Słowacka minister rolnictwa i rozwoju wsi Gabriela Matečná spotkała się z przedstawicielami sieci handlowych i zaprosiła ich do wstrzymania sprzedaży polskiego mięsa. Jak można przeczytać w komunikacie słowackiego resortu rolnictwa, to odpowiedź „na przypadki sprzedaży polskiego mięsa od chorych krów”.
- Bezpieczeństwo żywności jest na pierwszym miejscu. Nie pozwolę, aby polskie mięso było zagrożeniem dla słowackich konsumentów. Biorąc pod uwagę, że zdecydowana większość żywności na Słowacji sprzedawana jest w sklepach, kieruję apel do sieci handlowych aby powstrzymały się od sprzedaży polskiego mięsa - powiedziała minister rolnictwa Gabriela Matečná. Kilka sieci już ogłosiło, że zaprzestanie sprzedaży polskiego mięsa. Minister ostrzegła także przed wzrostem zapasów mrożonego mięsa z naszego kraju, które wg niej nie budzi na rynku większego zainteresowania i można założyć, że w ofercie niebawem pojawi się wołowina z Polski w niskich cenach.
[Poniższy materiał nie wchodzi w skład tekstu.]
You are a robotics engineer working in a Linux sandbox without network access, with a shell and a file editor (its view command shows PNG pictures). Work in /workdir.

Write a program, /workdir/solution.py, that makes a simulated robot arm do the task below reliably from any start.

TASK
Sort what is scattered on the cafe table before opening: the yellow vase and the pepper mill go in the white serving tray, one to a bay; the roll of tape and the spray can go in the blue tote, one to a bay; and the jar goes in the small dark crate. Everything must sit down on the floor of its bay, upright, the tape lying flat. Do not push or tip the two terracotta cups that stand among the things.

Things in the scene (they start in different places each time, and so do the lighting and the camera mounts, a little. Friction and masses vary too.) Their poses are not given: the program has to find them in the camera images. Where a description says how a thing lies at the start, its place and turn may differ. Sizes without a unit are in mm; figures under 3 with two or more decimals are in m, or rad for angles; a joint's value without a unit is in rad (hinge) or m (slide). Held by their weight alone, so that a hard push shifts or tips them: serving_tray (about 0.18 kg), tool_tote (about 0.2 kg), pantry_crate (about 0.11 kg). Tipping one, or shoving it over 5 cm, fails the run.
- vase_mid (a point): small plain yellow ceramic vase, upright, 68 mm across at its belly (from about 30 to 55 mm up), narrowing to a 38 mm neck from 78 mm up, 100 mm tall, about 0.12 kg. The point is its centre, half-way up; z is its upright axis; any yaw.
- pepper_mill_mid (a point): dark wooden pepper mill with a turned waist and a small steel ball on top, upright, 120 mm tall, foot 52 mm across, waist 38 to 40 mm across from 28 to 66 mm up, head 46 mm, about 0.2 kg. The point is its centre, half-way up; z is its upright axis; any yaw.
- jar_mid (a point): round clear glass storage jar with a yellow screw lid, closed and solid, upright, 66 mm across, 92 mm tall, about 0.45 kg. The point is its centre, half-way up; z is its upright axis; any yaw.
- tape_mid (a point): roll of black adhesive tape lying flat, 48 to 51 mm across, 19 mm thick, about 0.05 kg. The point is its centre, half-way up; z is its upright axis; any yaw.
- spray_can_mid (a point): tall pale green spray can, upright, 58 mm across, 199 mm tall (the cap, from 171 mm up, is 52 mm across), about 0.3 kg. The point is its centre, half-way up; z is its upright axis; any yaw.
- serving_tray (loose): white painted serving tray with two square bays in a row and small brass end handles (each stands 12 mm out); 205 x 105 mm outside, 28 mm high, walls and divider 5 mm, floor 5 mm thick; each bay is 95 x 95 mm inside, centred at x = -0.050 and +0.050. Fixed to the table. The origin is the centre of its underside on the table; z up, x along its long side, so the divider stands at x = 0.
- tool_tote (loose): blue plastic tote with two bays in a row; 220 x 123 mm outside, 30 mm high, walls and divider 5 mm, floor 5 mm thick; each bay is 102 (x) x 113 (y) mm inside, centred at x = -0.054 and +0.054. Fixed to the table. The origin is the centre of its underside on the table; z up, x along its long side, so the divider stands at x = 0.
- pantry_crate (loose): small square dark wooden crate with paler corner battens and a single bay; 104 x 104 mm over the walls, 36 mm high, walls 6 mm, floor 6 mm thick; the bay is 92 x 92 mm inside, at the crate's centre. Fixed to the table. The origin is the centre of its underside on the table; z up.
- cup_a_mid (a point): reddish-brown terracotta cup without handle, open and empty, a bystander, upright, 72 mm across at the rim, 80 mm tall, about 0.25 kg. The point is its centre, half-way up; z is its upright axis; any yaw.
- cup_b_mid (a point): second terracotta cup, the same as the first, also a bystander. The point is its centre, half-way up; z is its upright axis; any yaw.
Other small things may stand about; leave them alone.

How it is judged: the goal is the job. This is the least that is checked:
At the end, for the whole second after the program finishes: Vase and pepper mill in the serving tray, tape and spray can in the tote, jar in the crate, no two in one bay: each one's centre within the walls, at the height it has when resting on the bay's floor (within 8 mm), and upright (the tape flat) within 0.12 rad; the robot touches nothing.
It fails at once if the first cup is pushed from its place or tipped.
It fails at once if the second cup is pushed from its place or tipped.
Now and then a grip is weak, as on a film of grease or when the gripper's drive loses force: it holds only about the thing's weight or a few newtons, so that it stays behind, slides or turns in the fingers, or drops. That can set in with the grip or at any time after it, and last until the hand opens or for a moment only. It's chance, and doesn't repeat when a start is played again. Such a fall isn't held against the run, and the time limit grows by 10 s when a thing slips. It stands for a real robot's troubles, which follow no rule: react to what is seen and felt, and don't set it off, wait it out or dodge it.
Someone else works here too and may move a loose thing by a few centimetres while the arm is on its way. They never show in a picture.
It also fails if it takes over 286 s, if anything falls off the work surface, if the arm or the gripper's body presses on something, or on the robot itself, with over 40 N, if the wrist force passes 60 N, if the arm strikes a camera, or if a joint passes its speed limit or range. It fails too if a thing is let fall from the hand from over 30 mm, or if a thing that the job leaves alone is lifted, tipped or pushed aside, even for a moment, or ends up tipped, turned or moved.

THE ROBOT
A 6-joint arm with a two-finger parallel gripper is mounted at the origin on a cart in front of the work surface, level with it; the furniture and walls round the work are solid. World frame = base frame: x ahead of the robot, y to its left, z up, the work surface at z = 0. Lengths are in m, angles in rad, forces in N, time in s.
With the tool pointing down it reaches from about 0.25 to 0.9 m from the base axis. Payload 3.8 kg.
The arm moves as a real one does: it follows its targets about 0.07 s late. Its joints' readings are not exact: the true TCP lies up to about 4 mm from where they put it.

Apel do sieci handlowych jest kolejnym z serii działań mających na celu "kontrolę bezpieczeństwa mięsa z Polski". Minister Gabriela Matka ubiegłym tygodniu skierowała do Głównego Lekarza Weterynarii dyspozycje w sprawie środków nadzwyczajnych dotyczących importu wołowiny z Polski. Każdy odbiorca polskiej wołowiny jest zobowiązany zgłosić dostawę do elektronicznego systemu Państwowej Administracji Weterynaryjnej i Żywnościowej nie później niż 24 godziny przed dostawą. Nadzwyczajne środki bezpieczeństwa mają być stosowane do momentu opublikowania raportu z kontroli Komisji Europejskiej w polskich ubojniach.